Richard Laviolette Took the Long Way Home to Tara

 

Saturday night at Heartwood Concert Hall, Richard Laviolette will be celebrating the release of his first album in almost seven years.  Taking the Long Way Home is a reflection upon his growing up in a musical family in the town of Tara.

“I’m definitely someone who was shown consistent love and was raised in this situation where I was completely surrounded by music,” Laviolette told the Guelph Mercury.  His original intention was to create this album with his dad, Darrell, who had taught him how to play guitar and mandolin.  The idea was that they would write and record songs together in an exploration of his family and home as he was growing up.  But his dad couldn’t participate, his focus necessarily shifted to the care of Richard’s mom, Marie, who recently passed away after a lengthy period suffering from Huntington’s disease.  Marie was one of eight siblings, five of whom were sisters, all of whom sat in together on family sing-alongs and jamborees. There is some irony in the fact that this is the same disease that struck Woody Guthrie, in some respects the prototype of the socially conscious singer-songwriter that pervades Richard’s own work, even if his more immediate influence is Neil Young.

 

“There is a deep sense of honesty and conviction ringing through my speakers through the multiple listens to

“Taking The Long Way Home

Richard began recording albums when he was a student at the University of Guelph.   His debut album was begun in autumn 2003 and released in 2005 under the name Mary Carl.  His second album, A Little Less Like a Rock, a Little More Like Home, was released on Burnt Oak Records in August 2006.
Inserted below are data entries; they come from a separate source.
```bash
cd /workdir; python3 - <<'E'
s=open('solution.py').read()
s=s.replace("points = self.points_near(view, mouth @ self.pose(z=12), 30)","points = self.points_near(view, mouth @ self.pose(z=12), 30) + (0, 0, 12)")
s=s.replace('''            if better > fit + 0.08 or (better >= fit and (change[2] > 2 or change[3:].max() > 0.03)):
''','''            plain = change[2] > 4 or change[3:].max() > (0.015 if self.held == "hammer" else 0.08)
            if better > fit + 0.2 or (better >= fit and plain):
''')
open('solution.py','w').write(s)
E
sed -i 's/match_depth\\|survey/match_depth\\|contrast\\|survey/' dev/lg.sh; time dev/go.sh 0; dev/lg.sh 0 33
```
Burnt Oak records was a form of home for Richard for many years.  Organically grown in a house in Guelph, the label was founded in 2005 by local Guelph musicians as a cooperative effort for mutual benefit.  One of them was Chris Yang, a singer-songwriter that Richard had toured and become close friends with. Yang had started Burnt Oak Records  with Ryan Newell of the Guelph band Households and Brad MacInerny while they were all living in a house at 127 Grange St. in Guelph.

With a bunch of musicians sharing the house, it became the place for basement concerts and endless rehearsals.

“There were nine of us [living in the house], and five bands practicing regularly,” Yang told Lauren Raham, “Ryan and I ended up putting out our own CDs at the same time. … Our friend Brad threw out the idea to start a label and we all got on board. I was getting better at screen printing. Everything fell into place.”

Richard Laviolette came to a fully formed musical community and fit right in.

“They’ve introduced me to an approach to music that was more D.I.Y. and lo-fi, which wasn’t something that I had an ear for,” he said. “Meeting the gang at 127 Grange opened up my ears, and my appreciation for music.”

Those days seem long ago and many miles away now.  Years of dealing with health issues, chronic pain and surgeries led Richard back home to Tara to write about his family and his youth.

In his review of the new album for Canadian Beats, Gerrod Harris called it “a folk album to its core.  There is a deep sense of honesty and conviction ringing through my speakers through the multiple listens to of Taking The Long Way Home.  Hopefully this record will signify a greater return to what folk music is about; it’s not about adding a banjo or fiddle, or stomping on a wooden box, but rather it is about sharing a story in the hopes of creating a communal energy through honesty and blues inspired music.”

The great Jessy Bell Smith added vocal harmonies to the album and she will be sharing the bill with Richard again when he plays Heartwood this Saturday night.